La guerra segna il tempo e il luogo dell'annichilimento di tutti diritti:
non solo dei fondamentali: la vita, la libertà, la sicurezza, ma anche, più
profondamente, del diritto di sapere, di difendersi, di autodeterminarsi.
Ma quando si parla di diritti negati in modo costante, sistematico e
globale, gli animali non umani non possono essere tralasciati.
La guerra rappresenta il campo dove agiscono strategie di violenza il cui
oggetto non ha confini di specie, e dove si assomma la sofferenza di
centinaia di migliaia di esseri incolpevoli.
Animali intossicati da gas venefici, irradiati con raggi Gamma, condizionati
con elettroshock, usati per provare ogni tipo di arma, che sia da fuoco,
chimica, batteriologica, atomica. E poi, le vittime umane predestinate.
Da una parte, il massacro sistematico degli animali, la negazione totale dei
loro diritti, la loro condizione di oggetto di una guerra permanente, fa da
specchio al perenne stato d'assedio del nostro spazio personale di libertà,
anche in apparenti momenti di pace: l'effettivo ed aperto abuso sugli
animali si svolge in armonia coi sotterranei movimenti che,
impercettibilmente, premono sugli individui, che, sottilmente, li
condizionano e direzionano.
Dall'altra parte, c'è lo sterminio di uomini e donne, nelle guerre
pubblicizzate e in quelle dimenticate: una sofferenza amplificata e
propagandata dai mass media quando serva a giustificare determinate scelte
politiche, taciuta e sotterrata negli altri casi. Negli ultimi anni, abbiamo
assistito alla costruzione, giustificazione e radicamento nell'opinione
pubblica di un concetto intrinsecamente contraddittorio: quello della guerra
umanitaria. L'esser riusciti a convincere i cittadini dei paesi occidentali
della possibilità che un intervento militare possa avere una prassi ed uno
scopo umanitari rappresenta il trionfo della manipolazione delle coscienze
da parte dei mass media, della distorsione di una polarità che, da un punto
di vista semantico, logico, razionale, non conosce conciliazione: la guerra
è l'opposto della pace, la violenza è l'opposto dell'aiuto, la distruzione è
l'opposto della cooperazione. Questa polarità "chiara e distinta" è stata
alterata e sostituita da una verità artefatta, che si fonda non sulla
razionalità ma sulla forza bruta della propaganda.

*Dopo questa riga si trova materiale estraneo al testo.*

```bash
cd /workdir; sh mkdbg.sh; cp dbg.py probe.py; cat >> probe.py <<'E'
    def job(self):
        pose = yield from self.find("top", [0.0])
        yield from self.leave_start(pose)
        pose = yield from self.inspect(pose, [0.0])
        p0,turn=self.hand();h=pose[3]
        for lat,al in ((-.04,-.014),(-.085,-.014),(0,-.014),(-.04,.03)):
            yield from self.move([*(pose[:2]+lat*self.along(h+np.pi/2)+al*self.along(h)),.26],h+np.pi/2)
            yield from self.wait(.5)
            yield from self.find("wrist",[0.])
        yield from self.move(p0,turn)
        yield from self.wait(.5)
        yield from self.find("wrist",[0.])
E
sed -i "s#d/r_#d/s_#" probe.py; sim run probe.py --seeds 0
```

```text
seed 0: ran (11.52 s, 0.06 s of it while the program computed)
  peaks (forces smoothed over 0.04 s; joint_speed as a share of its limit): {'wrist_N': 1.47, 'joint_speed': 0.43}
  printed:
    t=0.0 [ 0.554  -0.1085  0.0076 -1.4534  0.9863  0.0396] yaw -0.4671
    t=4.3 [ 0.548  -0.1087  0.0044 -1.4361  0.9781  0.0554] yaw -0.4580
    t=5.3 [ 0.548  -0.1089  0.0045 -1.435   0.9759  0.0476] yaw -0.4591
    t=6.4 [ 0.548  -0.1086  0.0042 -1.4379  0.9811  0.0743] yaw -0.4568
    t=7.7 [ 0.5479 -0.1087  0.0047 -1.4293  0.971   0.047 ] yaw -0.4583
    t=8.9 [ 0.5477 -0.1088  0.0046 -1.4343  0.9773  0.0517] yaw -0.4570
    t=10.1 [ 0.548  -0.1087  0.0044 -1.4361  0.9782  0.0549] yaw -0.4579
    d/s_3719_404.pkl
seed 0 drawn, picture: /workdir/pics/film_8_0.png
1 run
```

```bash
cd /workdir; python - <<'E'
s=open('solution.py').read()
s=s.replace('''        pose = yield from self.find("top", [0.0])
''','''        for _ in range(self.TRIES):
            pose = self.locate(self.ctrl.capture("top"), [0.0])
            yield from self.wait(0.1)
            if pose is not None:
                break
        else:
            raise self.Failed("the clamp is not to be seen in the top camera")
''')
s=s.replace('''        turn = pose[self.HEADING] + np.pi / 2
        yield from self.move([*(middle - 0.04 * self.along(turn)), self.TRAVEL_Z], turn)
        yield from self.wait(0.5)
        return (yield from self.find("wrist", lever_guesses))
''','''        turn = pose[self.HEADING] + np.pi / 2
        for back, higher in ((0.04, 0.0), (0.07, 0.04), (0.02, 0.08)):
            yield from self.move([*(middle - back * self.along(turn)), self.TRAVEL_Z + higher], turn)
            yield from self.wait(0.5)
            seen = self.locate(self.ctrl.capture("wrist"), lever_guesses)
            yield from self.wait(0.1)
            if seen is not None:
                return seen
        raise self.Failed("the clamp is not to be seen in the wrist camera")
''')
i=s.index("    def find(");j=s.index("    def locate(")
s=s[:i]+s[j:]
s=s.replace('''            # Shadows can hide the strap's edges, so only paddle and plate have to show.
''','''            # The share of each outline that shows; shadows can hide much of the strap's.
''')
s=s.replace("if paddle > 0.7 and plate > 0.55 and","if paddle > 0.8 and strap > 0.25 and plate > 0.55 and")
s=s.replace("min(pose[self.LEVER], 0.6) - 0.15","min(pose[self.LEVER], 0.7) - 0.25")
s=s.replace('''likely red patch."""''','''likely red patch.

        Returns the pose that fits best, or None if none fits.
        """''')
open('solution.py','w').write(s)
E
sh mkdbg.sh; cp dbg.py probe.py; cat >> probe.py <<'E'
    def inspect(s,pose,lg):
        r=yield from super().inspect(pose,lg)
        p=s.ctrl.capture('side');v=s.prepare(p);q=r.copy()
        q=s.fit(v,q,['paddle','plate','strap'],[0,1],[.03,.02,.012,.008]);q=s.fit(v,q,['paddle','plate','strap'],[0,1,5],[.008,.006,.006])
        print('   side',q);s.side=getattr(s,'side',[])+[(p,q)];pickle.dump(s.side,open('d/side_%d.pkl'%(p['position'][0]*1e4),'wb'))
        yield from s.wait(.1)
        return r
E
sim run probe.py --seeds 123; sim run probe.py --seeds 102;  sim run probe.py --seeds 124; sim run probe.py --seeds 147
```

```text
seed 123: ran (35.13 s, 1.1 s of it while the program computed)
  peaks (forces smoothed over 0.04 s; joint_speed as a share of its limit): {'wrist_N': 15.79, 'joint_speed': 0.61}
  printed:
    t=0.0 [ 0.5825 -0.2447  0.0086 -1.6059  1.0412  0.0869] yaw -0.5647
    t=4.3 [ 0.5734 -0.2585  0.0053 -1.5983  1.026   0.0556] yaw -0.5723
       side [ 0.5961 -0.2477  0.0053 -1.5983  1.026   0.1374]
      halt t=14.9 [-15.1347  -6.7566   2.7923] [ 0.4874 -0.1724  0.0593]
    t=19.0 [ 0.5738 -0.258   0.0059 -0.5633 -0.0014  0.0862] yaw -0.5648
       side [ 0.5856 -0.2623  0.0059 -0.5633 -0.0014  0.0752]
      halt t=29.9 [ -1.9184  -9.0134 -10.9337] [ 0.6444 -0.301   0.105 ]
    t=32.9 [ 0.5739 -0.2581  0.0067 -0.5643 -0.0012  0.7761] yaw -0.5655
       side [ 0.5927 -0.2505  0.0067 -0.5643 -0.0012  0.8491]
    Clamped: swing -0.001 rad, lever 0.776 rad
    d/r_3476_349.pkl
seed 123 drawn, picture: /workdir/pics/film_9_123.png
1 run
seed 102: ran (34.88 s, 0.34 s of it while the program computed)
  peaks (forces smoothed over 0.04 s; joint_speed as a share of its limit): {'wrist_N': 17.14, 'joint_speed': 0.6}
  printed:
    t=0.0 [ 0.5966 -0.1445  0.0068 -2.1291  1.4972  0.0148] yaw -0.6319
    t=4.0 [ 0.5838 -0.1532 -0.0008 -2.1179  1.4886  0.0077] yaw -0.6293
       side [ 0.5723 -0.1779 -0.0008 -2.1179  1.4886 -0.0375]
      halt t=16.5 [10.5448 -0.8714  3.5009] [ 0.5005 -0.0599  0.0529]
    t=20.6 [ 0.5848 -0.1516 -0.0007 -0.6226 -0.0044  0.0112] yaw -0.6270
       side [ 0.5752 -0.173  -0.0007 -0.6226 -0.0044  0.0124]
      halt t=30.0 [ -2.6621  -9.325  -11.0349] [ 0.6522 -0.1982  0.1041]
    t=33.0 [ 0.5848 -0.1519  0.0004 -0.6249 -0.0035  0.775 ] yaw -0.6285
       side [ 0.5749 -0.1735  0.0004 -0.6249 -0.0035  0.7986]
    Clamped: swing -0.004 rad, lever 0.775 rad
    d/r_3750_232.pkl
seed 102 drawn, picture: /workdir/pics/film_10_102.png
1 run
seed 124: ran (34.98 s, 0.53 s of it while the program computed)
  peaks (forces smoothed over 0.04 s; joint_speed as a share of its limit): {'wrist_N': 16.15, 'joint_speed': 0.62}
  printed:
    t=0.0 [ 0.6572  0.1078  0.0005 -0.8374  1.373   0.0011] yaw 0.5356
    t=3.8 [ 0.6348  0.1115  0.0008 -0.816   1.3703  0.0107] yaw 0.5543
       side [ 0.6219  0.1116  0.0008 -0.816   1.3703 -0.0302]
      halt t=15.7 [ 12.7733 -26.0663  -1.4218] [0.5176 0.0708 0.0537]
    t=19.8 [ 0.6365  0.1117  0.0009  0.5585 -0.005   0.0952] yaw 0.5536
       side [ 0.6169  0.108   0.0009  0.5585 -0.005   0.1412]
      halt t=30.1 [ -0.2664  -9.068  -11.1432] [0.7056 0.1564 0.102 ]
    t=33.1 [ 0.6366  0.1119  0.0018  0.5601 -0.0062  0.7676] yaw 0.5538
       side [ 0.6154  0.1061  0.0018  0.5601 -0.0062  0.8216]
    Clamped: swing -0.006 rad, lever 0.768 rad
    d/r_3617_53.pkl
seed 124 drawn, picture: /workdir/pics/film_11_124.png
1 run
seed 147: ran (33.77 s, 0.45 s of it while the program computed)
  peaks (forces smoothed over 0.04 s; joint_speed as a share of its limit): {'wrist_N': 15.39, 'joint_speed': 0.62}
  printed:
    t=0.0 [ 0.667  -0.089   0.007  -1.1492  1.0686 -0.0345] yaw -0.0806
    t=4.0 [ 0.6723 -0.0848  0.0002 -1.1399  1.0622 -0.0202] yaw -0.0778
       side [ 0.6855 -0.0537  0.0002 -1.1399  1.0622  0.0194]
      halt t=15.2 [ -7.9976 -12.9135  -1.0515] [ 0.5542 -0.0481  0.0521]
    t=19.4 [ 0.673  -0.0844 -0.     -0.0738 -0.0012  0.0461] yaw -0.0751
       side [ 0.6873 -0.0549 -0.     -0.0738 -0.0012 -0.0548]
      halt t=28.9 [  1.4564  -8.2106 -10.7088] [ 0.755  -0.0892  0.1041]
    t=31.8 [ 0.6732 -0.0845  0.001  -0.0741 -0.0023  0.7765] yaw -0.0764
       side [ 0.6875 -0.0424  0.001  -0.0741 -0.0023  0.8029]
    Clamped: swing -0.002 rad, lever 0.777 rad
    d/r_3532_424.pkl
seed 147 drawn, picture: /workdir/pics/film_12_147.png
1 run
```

Quante altre presunte verità, radicate nelle nostre società, non sono altro
che frottole imposte per coprire orrori che non sarebbero tollerati se
presentati nella loro reale brutalità? Il massacro silenzioso e segreto che
avviene quotidianamente nei laboratori di vivisezione, possiamo realmente
credere che sia una crudeltà resa necessaria dalla tutela della nostra
salute? Quando torture analoghe vengono inflitte agli animali nei laboratori
militari per approntare al contrario strumenti di morte?
La guerra è uno stato d'emergenza, in cui le strategie ordinarie del potere
vengono esasperate, in cui vengono fabbricate bugie troppo assurde per
essere credute: di qui, la possibilità di far entrare in corto circuito un
meccanismo che invece, nella quotidianità, lavora in modo subdolo, quasi
impercettibile.
Attraverso l'analisi dello stato di guerra, possiamo avviare l'analisi dello
stato di (presunta) pace. Vedere, per esempio, il laboratorio di ricerca
militare come l'amplificazione, l'estremizzazione del laboratorio di ricerca
farmacologia. Cogliere la strategia di costruzione di verità: verità
strumentali all'accettazione, da parte dell'opinione pubblica, di prassi
altrimenti inaccettabili perché eticamente ingiustificabili. Una strategia
attiva sempre e comunque, ma che in tempo di guerra agisce in modo più
smaccato e più facilmente si può riconoscere e combattere.
Un breve sguardo sugli animali in guerra offre l'occasione per percepire gli
orrori della guerra senza il condizionamento dei confini di specie. E può
dar la chiave per iniziare a considerare la questione dei diritti negati
agli animali non umani non come un campo a sé, ma come problema interno alla
negazione e violazione dei diritti che quotidianamente vediamo in azione e
di cui subiamo l'azione - in tempo di guerra e di pace.